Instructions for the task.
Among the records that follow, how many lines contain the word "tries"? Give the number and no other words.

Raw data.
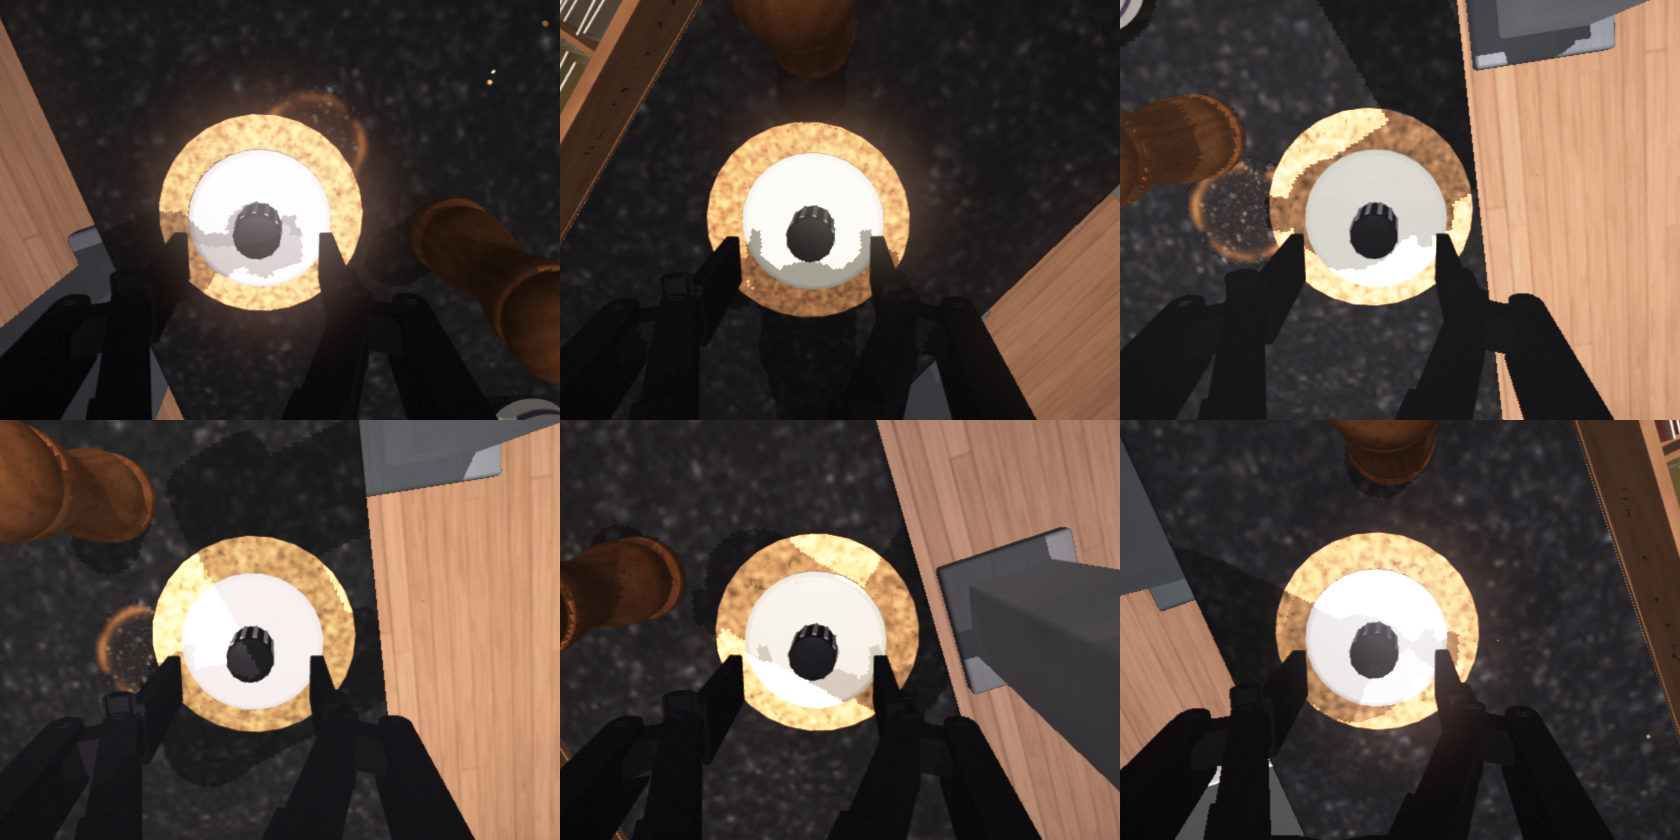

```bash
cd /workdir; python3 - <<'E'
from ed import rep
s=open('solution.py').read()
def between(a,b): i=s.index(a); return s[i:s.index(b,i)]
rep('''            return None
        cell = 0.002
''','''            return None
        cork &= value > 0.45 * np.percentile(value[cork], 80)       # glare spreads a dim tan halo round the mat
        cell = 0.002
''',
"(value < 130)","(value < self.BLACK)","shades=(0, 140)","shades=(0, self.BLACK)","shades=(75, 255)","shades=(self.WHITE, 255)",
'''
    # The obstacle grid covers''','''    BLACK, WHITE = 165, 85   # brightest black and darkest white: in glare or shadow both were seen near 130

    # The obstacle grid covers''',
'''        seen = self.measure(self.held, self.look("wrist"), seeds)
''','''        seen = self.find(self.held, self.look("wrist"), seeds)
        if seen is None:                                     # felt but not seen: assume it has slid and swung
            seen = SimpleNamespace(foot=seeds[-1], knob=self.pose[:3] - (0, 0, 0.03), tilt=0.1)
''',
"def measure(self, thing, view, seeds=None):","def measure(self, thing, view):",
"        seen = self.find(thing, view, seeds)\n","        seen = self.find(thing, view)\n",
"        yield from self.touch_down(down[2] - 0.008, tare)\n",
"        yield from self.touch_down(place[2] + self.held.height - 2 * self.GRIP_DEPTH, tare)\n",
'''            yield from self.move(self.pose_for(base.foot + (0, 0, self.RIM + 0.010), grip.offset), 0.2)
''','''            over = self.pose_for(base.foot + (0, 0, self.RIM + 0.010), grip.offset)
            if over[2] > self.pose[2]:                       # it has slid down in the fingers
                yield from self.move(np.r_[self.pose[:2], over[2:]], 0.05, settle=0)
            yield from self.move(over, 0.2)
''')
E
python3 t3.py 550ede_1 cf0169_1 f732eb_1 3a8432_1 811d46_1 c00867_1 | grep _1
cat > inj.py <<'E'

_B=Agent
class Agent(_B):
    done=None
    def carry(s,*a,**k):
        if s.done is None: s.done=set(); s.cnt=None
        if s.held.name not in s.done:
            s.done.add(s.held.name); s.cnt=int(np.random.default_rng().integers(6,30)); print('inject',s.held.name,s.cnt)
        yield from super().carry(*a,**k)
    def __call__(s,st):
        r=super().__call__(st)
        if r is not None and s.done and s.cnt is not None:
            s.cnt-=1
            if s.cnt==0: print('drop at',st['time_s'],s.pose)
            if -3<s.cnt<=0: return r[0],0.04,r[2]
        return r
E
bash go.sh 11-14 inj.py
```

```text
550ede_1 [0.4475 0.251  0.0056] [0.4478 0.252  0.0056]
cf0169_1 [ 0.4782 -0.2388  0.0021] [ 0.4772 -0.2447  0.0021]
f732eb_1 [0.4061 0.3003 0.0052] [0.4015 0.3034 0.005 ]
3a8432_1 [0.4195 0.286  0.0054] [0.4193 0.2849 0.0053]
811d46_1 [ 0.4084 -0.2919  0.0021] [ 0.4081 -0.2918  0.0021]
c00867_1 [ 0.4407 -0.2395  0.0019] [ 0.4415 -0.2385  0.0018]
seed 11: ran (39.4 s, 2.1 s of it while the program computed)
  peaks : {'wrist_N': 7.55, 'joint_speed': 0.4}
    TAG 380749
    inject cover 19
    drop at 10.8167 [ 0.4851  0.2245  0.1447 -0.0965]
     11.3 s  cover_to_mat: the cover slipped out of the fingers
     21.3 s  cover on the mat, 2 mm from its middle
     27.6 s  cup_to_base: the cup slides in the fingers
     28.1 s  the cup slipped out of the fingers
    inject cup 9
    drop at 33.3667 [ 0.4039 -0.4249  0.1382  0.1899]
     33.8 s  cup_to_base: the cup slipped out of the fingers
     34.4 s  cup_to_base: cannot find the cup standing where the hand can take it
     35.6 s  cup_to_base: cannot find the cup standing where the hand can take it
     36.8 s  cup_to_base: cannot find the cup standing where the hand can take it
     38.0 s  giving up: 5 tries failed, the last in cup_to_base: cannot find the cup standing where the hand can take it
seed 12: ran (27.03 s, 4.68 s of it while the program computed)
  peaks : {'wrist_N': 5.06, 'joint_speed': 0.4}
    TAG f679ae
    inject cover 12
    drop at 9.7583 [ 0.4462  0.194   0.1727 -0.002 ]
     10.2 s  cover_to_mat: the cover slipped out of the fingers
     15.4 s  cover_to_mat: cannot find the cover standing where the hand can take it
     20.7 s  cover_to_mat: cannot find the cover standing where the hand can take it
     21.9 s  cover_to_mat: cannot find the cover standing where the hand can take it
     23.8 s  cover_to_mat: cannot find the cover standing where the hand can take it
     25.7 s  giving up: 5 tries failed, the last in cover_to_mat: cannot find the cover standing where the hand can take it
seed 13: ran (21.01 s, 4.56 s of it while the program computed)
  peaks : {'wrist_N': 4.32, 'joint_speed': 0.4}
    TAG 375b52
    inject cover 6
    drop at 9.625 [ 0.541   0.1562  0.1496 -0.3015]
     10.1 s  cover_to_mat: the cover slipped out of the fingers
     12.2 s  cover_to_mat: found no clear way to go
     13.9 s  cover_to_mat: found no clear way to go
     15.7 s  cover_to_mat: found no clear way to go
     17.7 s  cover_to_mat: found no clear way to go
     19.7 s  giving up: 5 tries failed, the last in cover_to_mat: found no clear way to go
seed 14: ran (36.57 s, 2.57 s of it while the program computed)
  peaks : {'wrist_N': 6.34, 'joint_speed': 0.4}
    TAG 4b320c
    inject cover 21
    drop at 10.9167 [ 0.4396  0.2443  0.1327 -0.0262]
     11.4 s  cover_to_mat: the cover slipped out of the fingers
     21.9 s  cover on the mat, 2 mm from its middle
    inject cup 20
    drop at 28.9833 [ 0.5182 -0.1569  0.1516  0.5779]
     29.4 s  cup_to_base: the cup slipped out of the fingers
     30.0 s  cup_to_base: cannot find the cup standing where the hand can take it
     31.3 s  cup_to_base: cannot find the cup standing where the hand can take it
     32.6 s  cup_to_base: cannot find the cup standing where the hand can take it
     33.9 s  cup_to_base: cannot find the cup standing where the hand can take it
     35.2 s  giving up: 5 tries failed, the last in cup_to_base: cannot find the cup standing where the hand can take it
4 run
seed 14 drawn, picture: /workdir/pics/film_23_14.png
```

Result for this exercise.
4